Поэтому она стала винить супругу Фэй и Жоу. Она была не права. Но так ей становилось легче.

Правда, легче становилось не всегда. Точно не теперь, когда Жоу очень старался поймать ее взгляд. Хэсина с ужасом поняла, что он собирается с духом, чтобы заговорить. Наконец, когда королева уже подходила к верхней террасе, он улыбнулся Хэсине и сказал:

– Удачи, сестра.

Хэсина холодно кивнула ему. В такие моменты она чувствовала, что по сравнению со сводным братом она ужасный человек.

Позднее она задумалась, что он хотел этим сказать. Он желал ей удачной встречи с королевой? Удачи с благословением? Или он был настолько добросердечен, что просто хотел, чтобы удача сопровождала ее?

Впрочем, это не имело значения. Когда дело касалось матери, удача никогда не была на стороне Хэсины.

Королева вступила на верхнюю террасу. Она была облачена в безукоризненный темно-синий рюцюнь свободного кроя. Ее лицо напоминало керамическую маску, которая привлекает взгляды, но легко идет трещинами. Уголки ее губ опустились, и она жестом велела разойтись всем, кроме своих законнорожденных детей.

Хэсина и Санцзинь последовали за матерью к главному входу во дворец. Когда они дошли до красного лакированного порога, Хэсина протянула королеве руку, но та не обратила на нее внимания и оперлась на руку Санцзиня. Тем не менее все могло быть и хуже. По крайней мере, Хэсине не пришлось сгорать от стыда перед толпой горожан.

На этом унижения не закончились.
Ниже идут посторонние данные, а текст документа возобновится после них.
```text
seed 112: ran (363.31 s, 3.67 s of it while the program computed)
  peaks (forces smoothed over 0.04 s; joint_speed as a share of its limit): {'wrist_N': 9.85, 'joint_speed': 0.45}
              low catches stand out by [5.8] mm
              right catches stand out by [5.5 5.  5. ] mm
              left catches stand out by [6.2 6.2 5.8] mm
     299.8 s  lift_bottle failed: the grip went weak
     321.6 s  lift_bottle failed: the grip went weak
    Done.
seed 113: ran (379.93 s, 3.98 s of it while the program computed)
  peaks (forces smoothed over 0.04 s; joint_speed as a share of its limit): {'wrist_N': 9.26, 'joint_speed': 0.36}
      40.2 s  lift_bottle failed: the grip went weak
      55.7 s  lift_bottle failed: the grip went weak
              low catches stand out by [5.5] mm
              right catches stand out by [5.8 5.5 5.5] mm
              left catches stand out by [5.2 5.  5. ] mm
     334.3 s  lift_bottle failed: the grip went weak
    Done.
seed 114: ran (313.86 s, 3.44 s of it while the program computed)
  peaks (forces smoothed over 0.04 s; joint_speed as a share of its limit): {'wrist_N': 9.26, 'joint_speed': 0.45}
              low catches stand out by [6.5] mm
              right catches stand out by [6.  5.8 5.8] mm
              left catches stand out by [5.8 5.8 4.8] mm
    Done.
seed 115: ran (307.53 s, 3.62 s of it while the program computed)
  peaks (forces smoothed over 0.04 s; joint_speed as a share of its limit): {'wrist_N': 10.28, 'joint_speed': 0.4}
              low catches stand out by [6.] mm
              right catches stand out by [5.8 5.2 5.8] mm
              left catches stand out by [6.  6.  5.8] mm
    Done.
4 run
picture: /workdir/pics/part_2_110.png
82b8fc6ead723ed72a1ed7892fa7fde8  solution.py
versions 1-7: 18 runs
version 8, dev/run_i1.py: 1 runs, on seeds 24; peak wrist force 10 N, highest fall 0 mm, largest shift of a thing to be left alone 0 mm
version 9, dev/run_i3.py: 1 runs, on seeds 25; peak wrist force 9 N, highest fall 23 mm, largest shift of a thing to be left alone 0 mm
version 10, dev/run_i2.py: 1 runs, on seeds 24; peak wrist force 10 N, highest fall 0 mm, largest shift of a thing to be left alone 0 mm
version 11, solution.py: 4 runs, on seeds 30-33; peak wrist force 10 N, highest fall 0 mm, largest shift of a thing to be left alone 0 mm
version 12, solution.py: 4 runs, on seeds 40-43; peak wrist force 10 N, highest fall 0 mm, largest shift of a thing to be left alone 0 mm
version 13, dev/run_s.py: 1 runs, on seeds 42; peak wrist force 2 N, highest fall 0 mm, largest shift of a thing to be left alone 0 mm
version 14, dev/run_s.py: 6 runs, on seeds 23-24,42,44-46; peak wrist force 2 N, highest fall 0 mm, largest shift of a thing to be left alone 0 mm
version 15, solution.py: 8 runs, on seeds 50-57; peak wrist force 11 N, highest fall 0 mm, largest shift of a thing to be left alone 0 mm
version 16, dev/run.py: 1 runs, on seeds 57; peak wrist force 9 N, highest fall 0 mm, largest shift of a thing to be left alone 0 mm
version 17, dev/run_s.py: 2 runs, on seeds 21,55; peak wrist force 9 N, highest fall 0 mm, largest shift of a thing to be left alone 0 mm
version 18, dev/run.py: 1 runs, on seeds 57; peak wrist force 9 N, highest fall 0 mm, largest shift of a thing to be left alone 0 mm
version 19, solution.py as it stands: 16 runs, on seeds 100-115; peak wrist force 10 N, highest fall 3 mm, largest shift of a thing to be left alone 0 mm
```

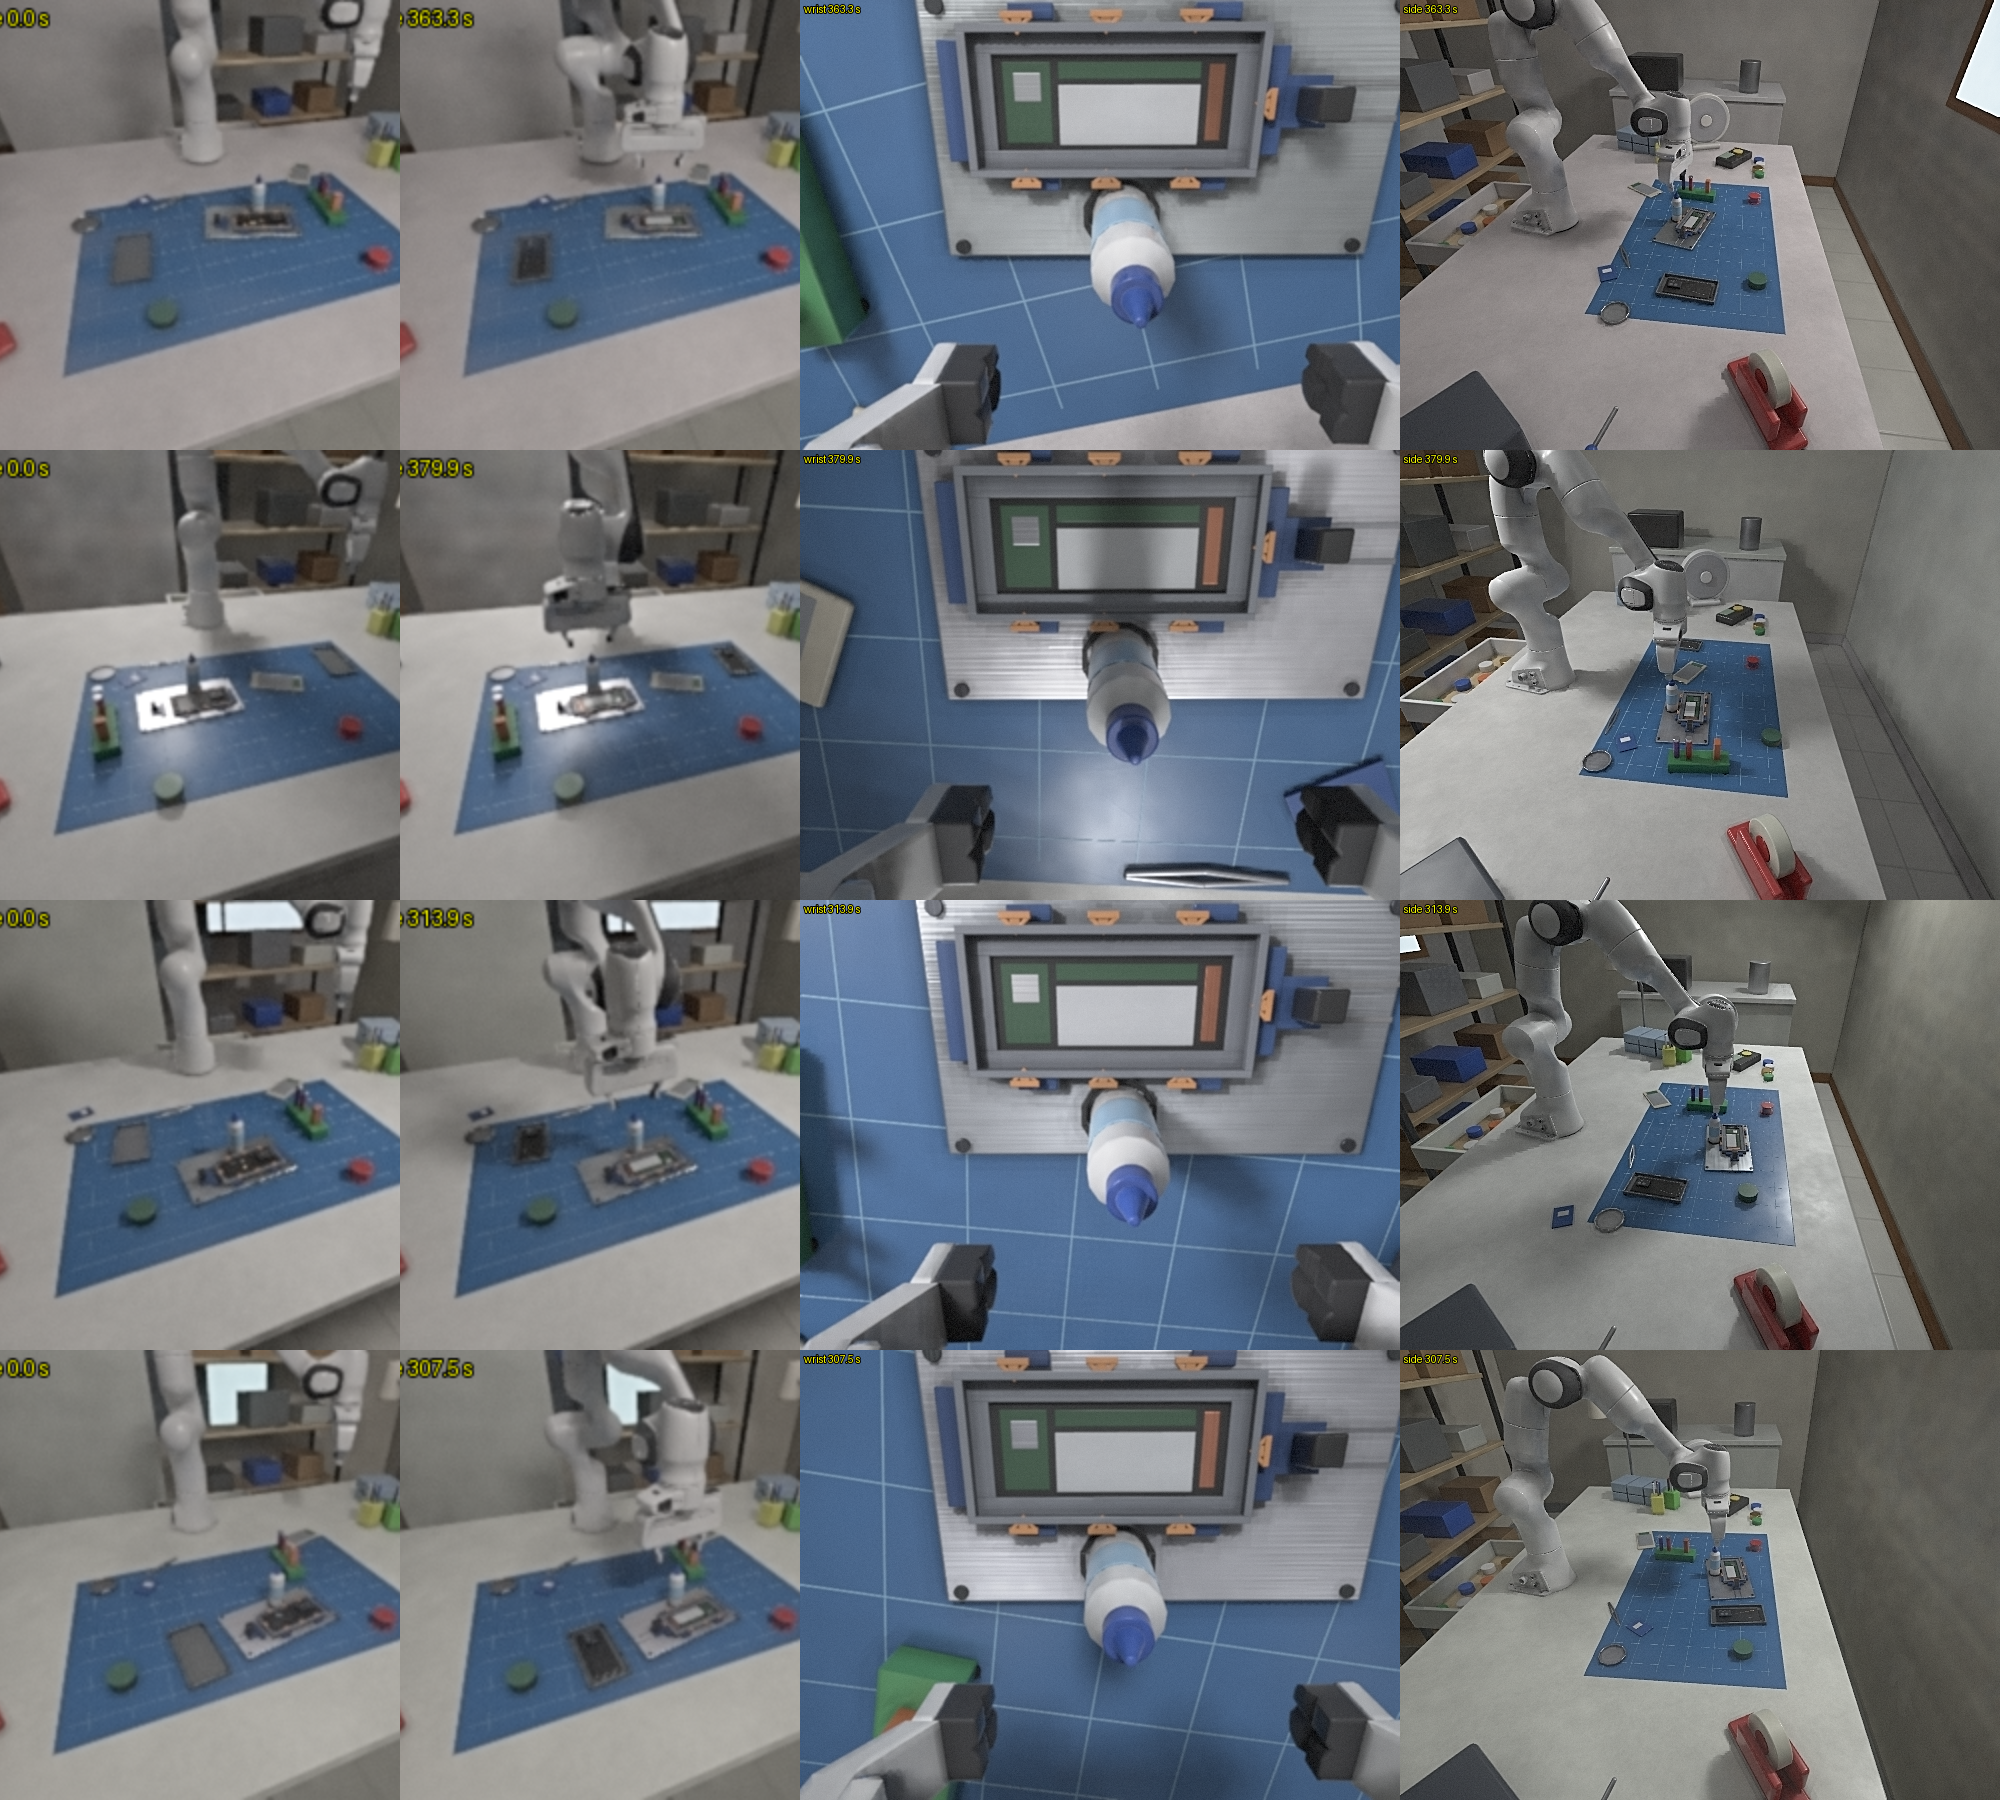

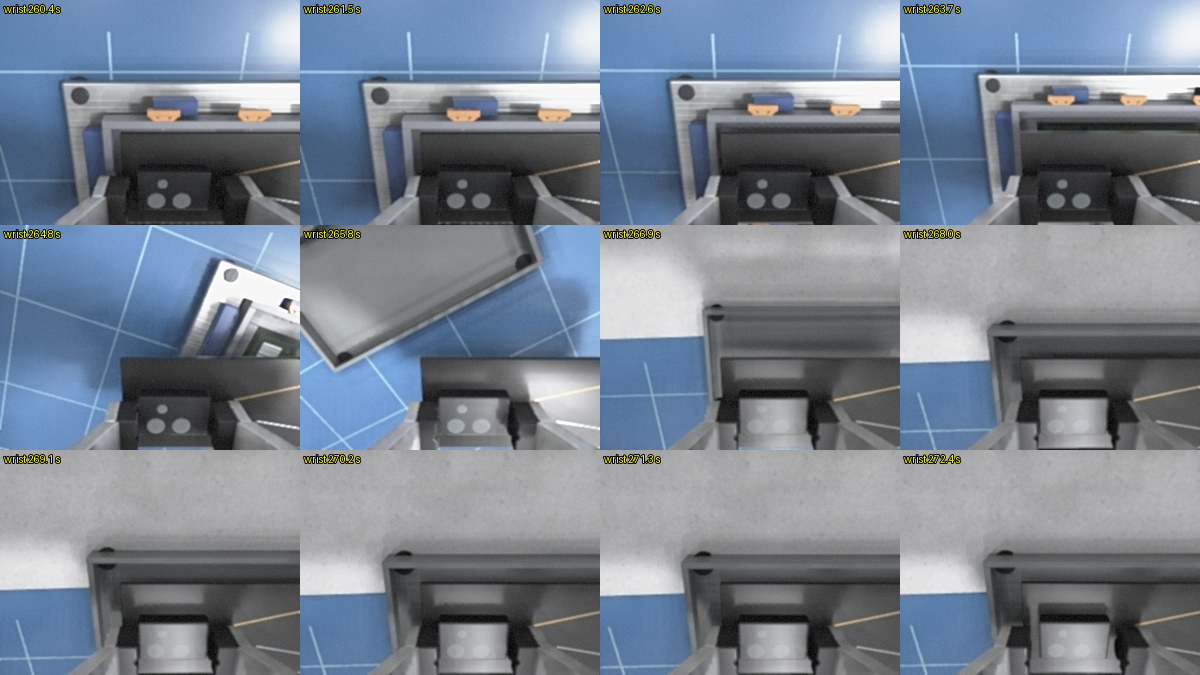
Когда они добрались до королевских покоев, мать отказалась принять из рук Хэсины чашку чая и снова выбрала Санцзиня. Служанки притворились, что ничего не заметили, и продолжили обмахивать королеву веерами как ни в чем не бывало. Хэсина притворилась, что ей все равно.

– Тебе нужно мое благословение, так?

Волосы королевы, заколотые золотыми шпильками, были так же черны, как у Хэсины. Время не изменило ни ее внешность, ни ее покои. Слуги усердно поддерживали в них порядок ради нескольких дней в году, которые она проводила во дворце.

Оказавшись здесь, Хэсина как будто снова превратилась в шестилетнюю девочку. Свисавшие с потолочных балок орхидеи напоминали ухмыляющиеся лица. Ноги начинали болеть, стоило вспомнить о том, как она стояла на коленях на этом полу из красного палисандра.

– Да, – ответила Хэсина ровным, холодным голосом, стараясь, чтобы в него не закралась надежда.

– У тебя есть писарь, которому ты доверяешь?

Однако надежда все равно зазвучала в ее словах.

– Да. Я могу позвать…

– Вот и хорошо. Можешь приказать ему подделать благословение, потому что тебе никогда не получить его от меня.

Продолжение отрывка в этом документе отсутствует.